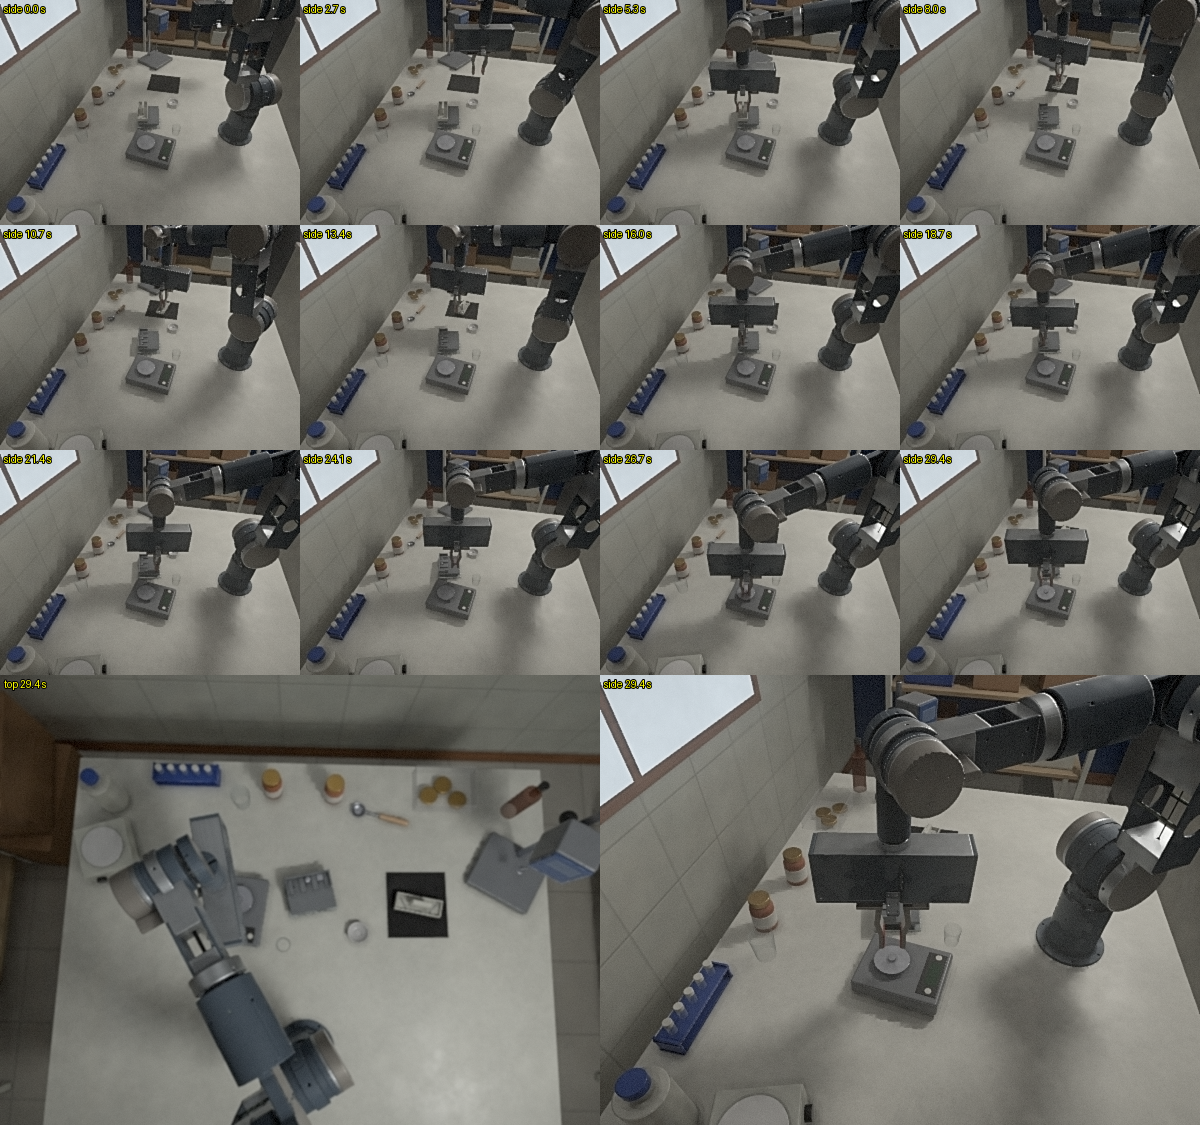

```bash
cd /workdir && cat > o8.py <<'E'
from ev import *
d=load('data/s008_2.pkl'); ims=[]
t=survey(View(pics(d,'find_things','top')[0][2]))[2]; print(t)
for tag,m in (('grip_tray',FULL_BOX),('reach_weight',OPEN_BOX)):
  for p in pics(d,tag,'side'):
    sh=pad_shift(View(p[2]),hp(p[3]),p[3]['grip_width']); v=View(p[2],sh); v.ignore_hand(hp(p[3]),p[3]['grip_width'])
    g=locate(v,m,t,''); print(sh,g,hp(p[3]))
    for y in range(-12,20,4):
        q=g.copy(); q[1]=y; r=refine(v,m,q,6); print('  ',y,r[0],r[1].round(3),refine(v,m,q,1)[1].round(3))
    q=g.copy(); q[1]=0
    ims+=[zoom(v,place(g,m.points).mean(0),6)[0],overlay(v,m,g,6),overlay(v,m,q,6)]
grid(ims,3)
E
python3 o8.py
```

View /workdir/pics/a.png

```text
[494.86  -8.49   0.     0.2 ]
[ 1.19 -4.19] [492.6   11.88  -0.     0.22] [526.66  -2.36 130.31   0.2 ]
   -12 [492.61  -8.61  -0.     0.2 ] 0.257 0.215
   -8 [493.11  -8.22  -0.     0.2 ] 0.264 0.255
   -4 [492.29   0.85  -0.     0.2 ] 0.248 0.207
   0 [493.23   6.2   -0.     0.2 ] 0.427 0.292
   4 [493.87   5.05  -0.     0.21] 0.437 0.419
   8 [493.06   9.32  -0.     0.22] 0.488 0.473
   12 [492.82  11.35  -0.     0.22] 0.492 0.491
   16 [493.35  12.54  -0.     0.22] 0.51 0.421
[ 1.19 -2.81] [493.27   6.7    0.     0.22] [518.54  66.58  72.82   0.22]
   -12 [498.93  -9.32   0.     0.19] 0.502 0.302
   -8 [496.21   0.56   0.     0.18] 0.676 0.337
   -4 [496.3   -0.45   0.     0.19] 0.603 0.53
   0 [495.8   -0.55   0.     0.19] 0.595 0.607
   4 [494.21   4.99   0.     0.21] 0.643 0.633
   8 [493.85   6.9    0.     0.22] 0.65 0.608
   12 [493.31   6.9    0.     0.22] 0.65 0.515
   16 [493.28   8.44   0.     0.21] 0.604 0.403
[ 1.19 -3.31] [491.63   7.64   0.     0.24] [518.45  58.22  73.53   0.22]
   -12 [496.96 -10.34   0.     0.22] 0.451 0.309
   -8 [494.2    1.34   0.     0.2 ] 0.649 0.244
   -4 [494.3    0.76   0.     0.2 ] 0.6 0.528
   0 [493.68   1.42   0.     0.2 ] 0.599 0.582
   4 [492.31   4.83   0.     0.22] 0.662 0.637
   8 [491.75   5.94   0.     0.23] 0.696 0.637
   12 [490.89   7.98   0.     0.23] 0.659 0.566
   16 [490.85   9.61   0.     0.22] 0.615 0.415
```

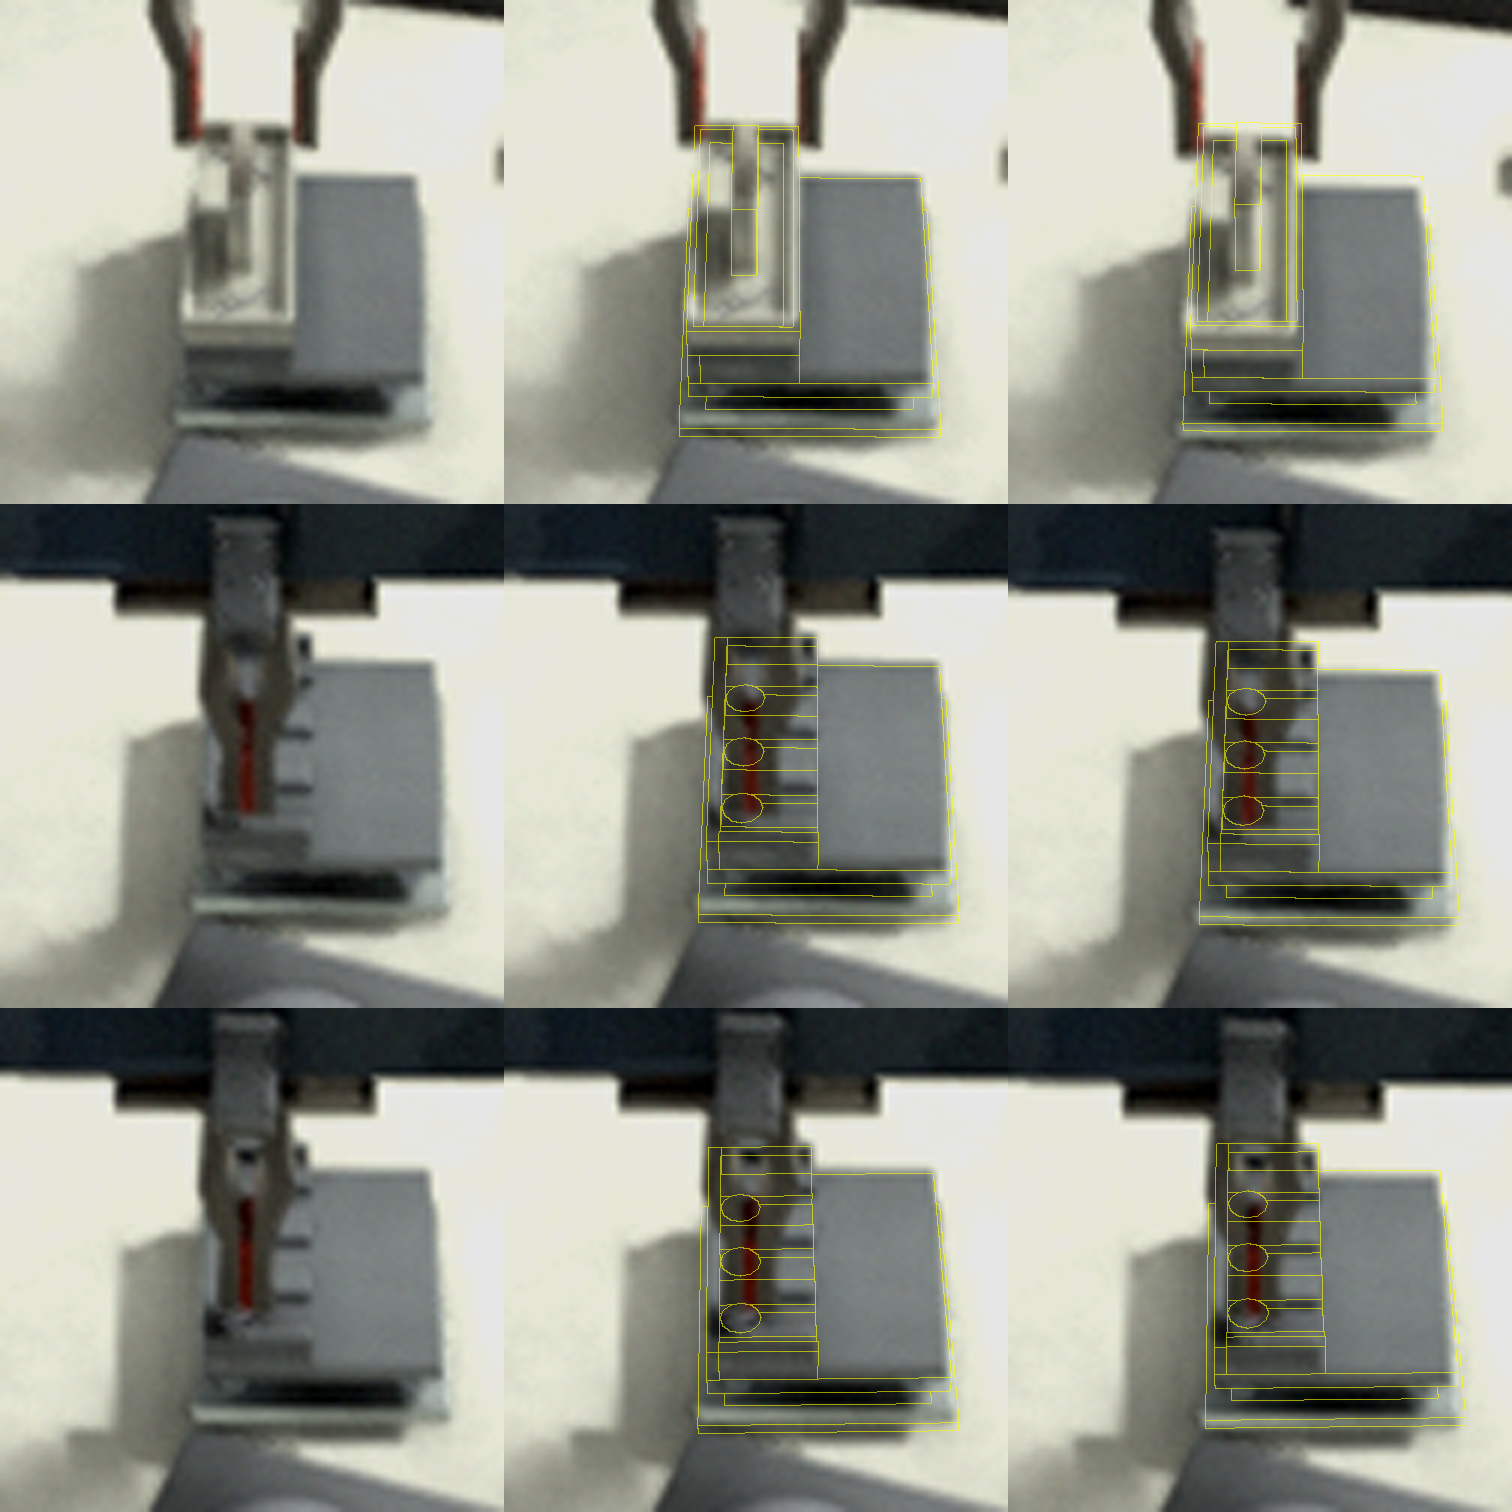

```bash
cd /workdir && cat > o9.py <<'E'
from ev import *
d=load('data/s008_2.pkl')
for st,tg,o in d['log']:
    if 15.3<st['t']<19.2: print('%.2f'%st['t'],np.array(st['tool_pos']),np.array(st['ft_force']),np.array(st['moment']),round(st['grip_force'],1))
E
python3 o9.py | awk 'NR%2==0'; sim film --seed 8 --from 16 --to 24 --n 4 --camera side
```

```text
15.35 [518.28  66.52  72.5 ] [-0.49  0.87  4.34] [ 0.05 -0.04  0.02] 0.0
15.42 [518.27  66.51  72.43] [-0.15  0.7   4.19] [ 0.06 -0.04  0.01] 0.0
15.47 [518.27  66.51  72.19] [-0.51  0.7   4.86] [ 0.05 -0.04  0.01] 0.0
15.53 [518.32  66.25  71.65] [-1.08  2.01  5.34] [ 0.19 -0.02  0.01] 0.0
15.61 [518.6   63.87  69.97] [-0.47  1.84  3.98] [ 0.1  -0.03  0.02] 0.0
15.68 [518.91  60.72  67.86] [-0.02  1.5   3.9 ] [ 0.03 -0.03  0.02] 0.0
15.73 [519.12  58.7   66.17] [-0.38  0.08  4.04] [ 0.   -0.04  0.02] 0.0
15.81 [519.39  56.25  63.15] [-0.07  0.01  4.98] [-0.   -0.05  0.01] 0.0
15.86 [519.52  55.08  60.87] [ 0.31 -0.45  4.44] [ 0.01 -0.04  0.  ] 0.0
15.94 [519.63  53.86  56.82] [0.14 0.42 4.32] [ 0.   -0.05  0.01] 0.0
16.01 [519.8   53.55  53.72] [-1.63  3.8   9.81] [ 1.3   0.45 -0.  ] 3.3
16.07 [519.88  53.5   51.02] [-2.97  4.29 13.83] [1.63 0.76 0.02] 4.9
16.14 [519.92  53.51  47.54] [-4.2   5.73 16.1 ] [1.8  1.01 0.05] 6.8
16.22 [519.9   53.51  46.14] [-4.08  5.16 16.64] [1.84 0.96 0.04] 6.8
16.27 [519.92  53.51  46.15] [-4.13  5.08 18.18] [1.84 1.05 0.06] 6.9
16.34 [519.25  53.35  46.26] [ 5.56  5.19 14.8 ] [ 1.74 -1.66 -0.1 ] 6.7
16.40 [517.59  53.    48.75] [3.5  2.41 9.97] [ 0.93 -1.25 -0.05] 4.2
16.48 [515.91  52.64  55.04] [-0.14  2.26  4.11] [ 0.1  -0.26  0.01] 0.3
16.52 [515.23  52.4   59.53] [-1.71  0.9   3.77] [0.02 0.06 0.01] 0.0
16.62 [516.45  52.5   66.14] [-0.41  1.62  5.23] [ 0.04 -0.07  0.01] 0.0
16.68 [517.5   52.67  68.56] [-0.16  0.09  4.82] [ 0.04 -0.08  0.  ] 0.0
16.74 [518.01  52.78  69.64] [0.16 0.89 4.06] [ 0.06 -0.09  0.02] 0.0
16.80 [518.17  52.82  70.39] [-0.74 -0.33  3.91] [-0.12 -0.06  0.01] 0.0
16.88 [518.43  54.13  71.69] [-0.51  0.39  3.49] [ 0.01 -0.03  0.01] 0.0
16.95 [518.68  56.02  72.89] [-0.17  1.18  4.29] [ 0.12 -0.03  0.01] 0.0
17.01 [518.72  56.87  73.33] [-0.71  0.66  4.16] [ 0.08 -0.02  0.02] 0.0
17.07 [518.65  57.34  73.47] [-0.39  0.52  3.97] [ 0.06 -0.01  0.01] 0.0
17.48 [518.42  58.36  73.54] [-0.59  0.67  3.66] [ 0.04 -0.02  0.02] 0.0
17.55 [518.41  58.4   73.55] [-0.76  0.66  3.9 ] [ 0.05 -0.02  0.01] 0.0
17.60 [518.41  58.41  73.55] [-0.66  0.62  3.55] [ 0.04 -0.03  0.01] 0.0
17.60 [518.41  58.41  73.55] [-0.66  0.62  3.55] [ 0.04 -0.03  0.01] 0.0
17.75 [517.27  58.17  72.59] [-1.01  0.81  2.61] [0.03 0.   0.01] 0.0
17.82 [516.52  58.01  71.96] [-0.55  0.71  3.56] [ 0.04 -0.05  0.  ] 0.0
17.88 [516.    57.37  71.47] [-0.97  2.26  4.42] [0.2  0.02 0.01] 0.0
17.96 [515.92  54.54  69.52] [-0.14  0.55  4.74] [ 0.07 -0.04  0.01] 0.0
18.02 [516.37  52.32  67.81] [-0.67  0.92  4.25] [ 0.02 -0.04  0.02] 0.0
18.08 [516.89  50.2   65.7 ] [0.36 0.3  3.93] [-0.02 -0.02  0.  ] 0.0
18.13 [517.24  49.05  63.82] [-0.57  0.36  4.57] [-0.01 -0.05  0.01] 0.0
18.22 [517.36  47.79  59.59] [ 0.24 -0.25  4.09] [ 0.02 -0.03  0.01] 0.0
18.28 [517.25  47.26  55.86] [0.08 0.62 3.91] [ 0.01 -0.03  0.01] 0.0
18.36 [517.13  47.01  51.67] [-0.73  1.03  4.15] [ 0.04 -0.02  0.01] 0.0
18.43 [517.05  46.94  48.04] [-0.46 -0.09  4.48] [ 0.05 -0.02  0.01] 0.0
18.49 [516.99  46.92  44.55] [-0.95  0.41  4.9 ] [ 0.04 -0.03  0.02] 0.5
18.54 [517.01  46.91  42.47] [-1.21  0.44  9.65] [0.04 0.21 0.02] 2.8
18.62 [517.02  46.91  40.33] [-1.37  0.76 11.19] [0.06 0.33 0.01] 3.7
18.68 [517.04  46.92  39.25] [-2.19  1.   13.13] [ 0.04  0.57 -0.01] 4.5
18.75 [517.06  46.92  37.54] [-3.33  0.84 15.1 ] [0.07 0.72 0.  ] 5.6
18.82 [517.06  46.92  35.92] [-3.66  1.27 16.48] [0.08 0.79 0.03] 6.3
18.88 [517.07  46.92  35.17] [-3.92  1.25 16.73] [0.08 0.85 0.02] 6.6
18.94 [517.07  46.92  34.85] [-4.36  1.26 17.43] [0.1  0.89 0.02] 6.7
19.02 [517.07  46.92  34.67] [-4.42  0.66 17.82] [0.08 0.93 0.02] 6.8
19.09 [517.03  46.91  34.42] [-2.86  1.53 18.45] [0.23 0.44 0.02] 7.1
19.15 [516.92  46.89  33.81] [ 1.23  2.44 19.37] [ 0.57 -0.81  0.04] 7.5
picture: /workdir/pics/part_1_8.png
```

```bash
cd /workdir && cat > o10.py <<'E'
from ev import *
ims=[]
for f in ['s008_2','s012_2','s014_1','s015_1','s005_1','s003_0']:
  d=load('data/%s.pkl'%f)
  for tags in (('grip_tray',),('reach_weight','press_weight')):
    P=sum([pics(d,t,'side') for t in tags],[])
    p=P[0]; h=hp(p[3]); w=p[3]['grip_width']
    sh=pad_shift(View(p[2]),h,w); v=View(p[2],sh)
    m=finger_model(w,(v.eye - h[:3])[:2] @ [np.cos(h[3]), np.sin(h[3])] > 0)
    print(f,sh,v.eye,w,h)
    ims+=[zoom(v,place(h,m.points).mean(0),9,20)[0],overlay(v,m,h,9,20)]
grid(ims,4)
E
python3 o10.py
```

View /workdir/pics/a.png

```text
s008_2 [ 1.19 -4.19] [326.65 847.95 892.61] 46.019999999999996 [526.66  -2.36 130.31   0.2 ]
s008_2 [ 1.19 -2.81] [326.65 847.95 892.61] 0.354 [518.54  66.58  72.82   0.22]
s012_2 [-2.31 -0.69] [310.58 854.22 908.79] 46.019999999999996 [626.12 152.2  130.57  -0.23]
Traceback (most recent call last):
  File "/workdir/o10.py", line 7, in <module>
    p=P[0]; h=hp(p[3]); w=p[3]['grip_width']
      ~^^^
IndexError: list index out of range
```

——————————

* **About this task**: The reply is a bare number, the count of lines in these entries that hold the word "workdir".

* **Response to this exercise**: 7